Success at Geneva, in the Administration’s view, hinges largely on Reagan being able to sell “Star Wars” to the American public and to Congress. They believe that Americans--as well as the Soviet leaders--should be open to the argument that it is better to rely for security on a non-nuclear defense system than to depend on nuclear missiles that ultimately could destroy civilization.

Futuristic System

Reagan came into office in 1981 firmly subscribing to this thesis, having read various articles about the concept of a futuristic, space-based defense system. But it was not until a January, 1983, meeting of the Joint Chiefs of Staff--which the President chaired--that what was later dubbed “Star Wars” was ever seriously considered.

The idea was broached by Adm. James Watkins, chief of naval operations, who--in almost a throwaway comment--advised the U.S. government to think about beginning to research a space-based defensive system. Robert C. McFarlane, then the President’s deputy national security adviser, interrupted the meeting on his own--to Reagan’s surprise--and asked each armed services chief whether he believed such a system was possible to develop. They all agreed that it was.

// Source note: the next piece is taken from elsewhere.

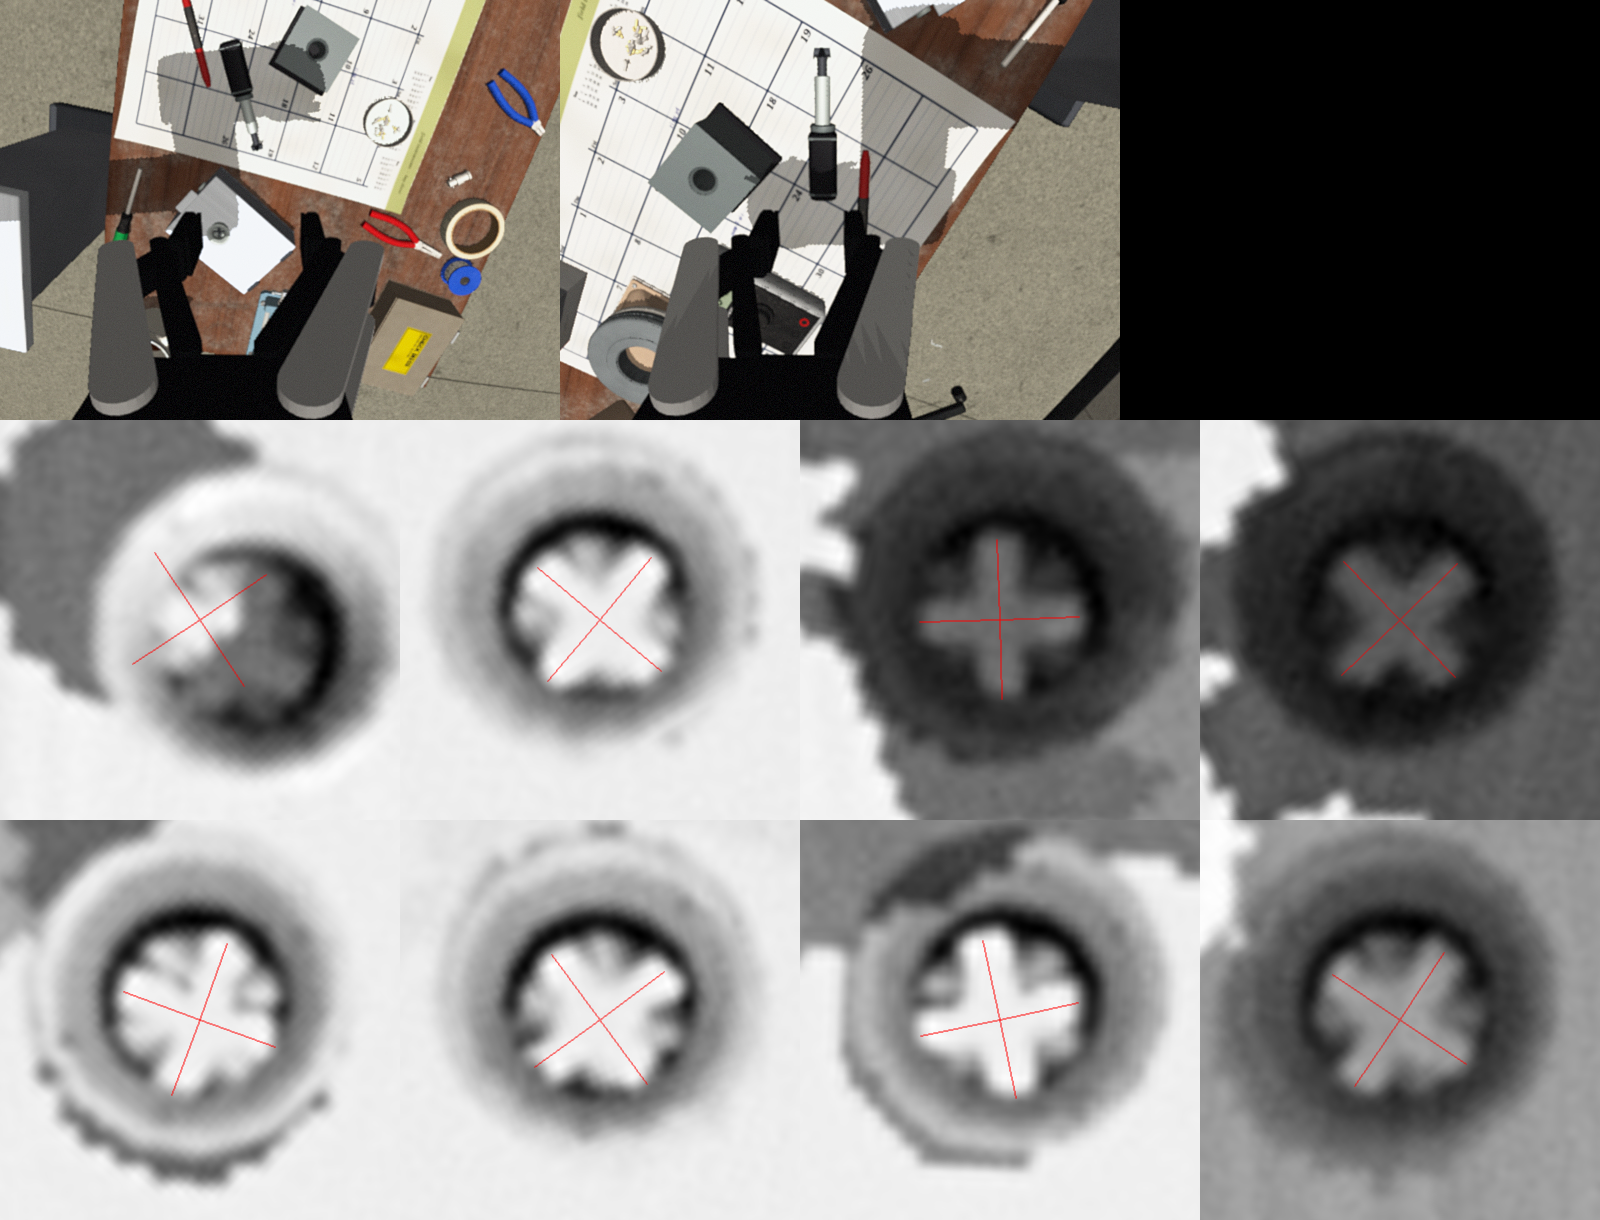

McFarlane, who later was appointed by Reagan to the top job of national security adviser, spent a long session with the President the next day in the Oval Office and enthusiastically told him that such a system could be revolutionary. Reagan was quickly sold on the idea and ordered the immediate start of planning for a research program.

Some advisers, it is known, later came to believe that the President was “oversold” to the point where he now refuses to use the initiative as a bargaining chip.